Claude Guéant, ministre de l’Intérieur à l’époque, raconte les événements qui ont marqué l’affaire Merah.

Claude Guéant, ministre de l’Intérieur à l’époque, raconte les événements qui ont marqué l’affaire Merah. - -

Le ministre de l’Intérieur, à l’époque où "le meurtrier à scooter" va faire sept victimes, revient sur les événements qui ont marqué le mois de mars 2012 en France.

"Le geste absolument insoutenable, qui est celui de Merah, qui se penche pour tuer une petite fille en lui mettant l’arme contre la tempe", les images de la vidéo d’une école juive de Toulouse attaquée par Mohamed Merah resteront à jamais gravées dans la mémoire de Claude Guéant. L’ancien ministre de l’Intérieur a bien voulu raconter à BFMTV le fil des événements qui mèneront à la mort de Mohamed Merah après un assaut d'une rare violence et de 32 heures d'un siège interminable, sous l'objectif des caméras du monde entier.

"Un meurtre comme il s'en produit 800 en France"

"Le 11 mars il s’agit d’un meurtre comme il s’en produit quelque 800 en France. C’est un fait divers, je n’en suis pas informé immédiatement. C’est une affaire judiciaire banale", explique Claude Guéant.

Mais l’affaire prend une toute autre tournure le 15 mars 2012 quand deux autres soldats sont tués selon un mode opératoire similaire à Montauban.

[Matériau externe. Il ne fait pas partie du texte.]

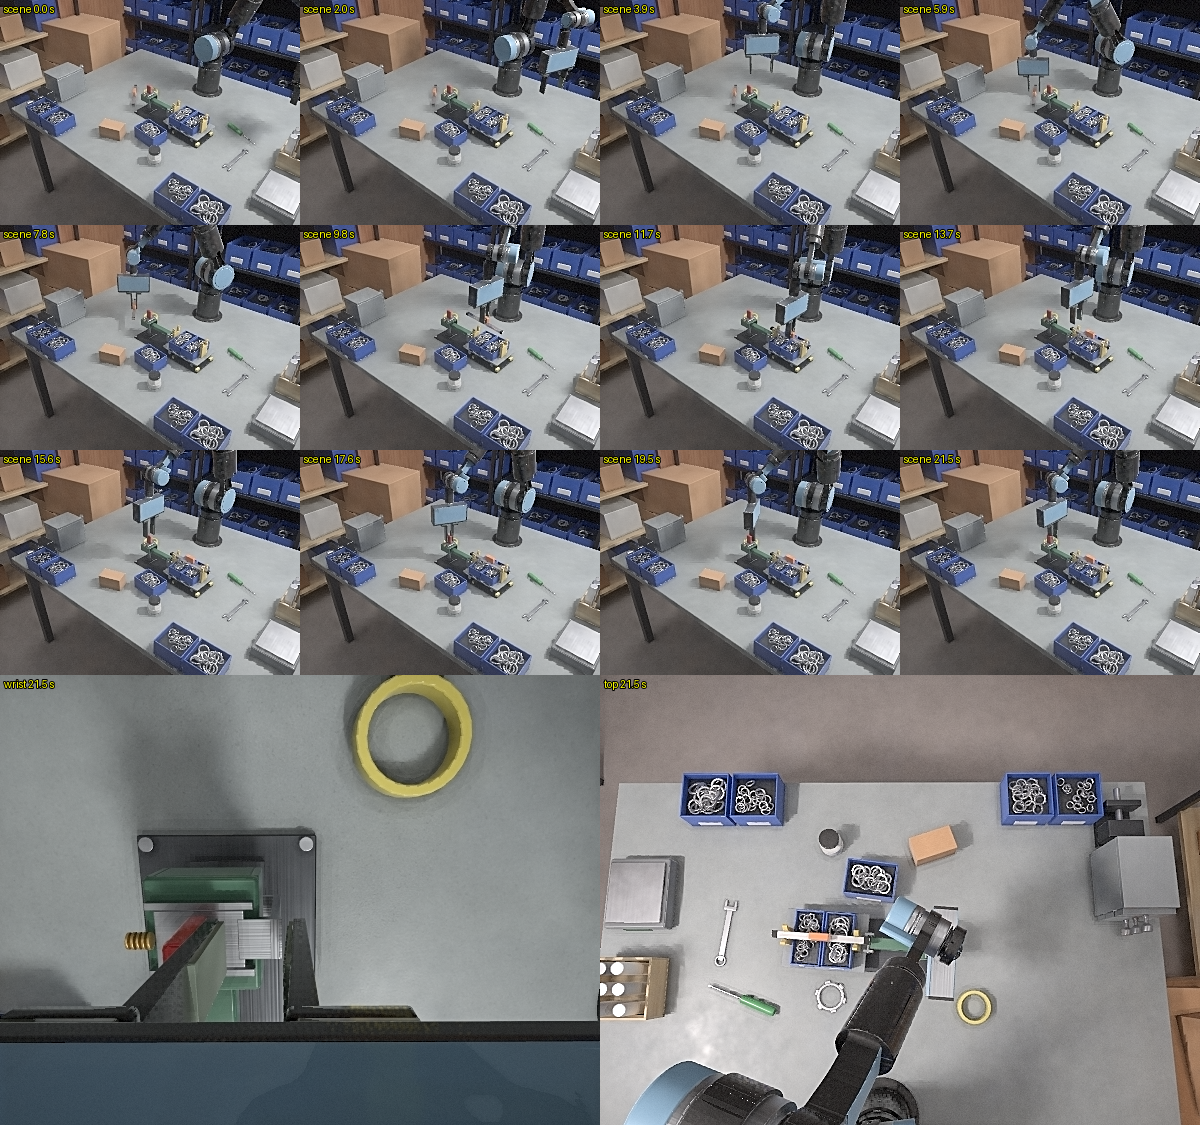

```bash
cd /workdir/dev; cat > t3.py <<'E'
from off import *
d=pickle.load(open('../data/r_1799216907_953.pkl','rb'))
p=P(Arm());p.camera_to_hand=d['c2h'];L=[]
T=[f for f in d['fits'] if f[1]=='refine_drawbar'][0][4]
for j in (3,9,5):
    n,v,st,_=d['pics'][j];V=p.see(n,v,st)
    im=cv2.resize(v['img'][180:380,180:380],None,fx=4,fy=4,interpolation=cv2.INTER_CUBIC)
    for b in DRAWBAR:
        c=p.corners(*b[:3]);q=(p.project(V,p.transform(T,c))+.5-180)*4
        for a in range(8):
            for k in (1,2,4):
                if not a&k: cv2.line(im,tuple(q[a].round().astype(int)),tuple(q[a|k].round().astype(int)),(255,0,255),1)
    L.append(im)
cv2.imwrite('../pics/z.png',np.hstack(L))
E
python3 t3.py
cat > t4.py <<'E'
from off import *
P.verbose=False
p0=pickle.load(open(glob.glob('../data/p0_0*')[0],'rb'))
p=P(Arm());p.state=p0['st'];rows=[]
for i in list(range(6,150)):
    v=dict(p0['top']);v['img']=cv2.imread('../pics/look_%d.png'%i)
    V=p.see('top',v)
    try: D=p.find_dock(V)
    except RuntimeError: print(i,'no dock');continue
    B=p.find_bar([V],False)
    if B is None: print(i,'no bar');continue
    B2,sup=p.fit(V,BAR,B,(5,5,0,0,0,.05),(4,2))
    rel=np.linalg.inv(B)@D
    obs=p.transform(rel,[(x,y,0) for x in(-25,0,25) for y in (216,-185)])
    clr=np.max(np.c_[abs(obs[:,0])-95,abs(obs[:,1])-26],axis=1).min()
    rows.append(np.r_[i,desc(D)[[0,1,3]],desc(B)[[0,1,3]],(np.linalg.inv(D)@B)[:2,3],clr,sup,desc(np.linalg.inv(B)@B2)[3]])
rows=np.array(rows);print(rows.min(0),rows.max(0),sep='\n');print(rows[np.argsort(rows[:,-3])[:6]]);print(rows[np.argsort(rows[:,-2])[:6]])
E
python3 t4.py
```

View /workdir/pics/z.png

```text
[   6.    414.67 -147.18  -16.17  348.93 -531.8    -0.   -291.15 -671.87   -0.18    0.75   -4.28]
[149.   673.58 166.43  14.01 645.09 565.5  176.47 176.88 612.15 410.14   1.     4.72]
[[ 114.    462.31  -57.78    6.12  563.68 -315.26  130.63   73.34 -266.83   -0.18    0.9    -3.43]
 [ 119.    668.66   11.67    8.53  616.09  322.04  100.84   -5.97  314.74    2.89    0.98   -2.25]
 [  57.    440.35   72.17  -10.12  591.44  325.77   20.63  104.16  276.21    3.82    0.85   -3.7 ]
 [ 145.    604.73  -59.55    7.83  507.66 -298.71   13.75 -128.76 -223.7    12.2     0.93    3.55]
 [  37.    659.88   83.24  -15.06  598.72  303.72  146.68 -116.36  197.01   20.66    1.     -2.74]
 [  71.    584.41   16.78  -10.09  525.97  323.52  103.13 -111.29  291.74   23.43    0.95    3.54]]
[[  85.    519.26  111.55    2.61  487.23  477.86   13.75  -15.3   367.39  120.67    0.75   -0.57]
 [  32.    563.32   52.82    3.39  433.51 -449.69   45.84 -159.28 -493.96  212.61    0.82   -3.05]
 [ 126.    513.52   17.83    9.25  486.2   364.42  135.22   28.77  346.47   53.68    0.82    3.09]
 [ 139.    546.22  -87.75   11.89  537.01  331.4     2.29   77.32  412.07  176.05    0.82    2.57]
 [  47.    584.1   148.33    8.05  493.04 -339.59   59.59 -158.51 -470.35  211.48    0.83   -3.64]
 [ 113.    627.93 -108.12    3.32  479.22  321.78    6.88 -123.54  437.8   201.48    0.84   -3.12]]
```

"L’affaire prend un relief vraiment énorme parce qu’on est obligé de faire le lien entre les deux agressions successives contre des militaires, détaille l’ancien ministre. Qu’à si peu de distance, entre Toulouse et Montauban, qu’il y ait des attentats contre des militaires appartenant à des unités de parachutistes ayant servi en Afghanistan, cela interpelle".

Laissé prospérer la piste de l'extrême droite

"Nous avons laissé prospérer la piste de l’extrême droite parce que cela nous arrangeait. Elle nous permettait d’approfondir la piste islamiste. Nous n’avons jamais menti en ne cachant jamais que nous avions d’autres éventualités", révèle-t-il.

Claude Guéant exprime, pour finir, des regrets sur le fait que le meurtrier n’a pas pu être pris vivant : "C’est lui qui avait voulu mourir, il l’avait déclaré d’ailleurs".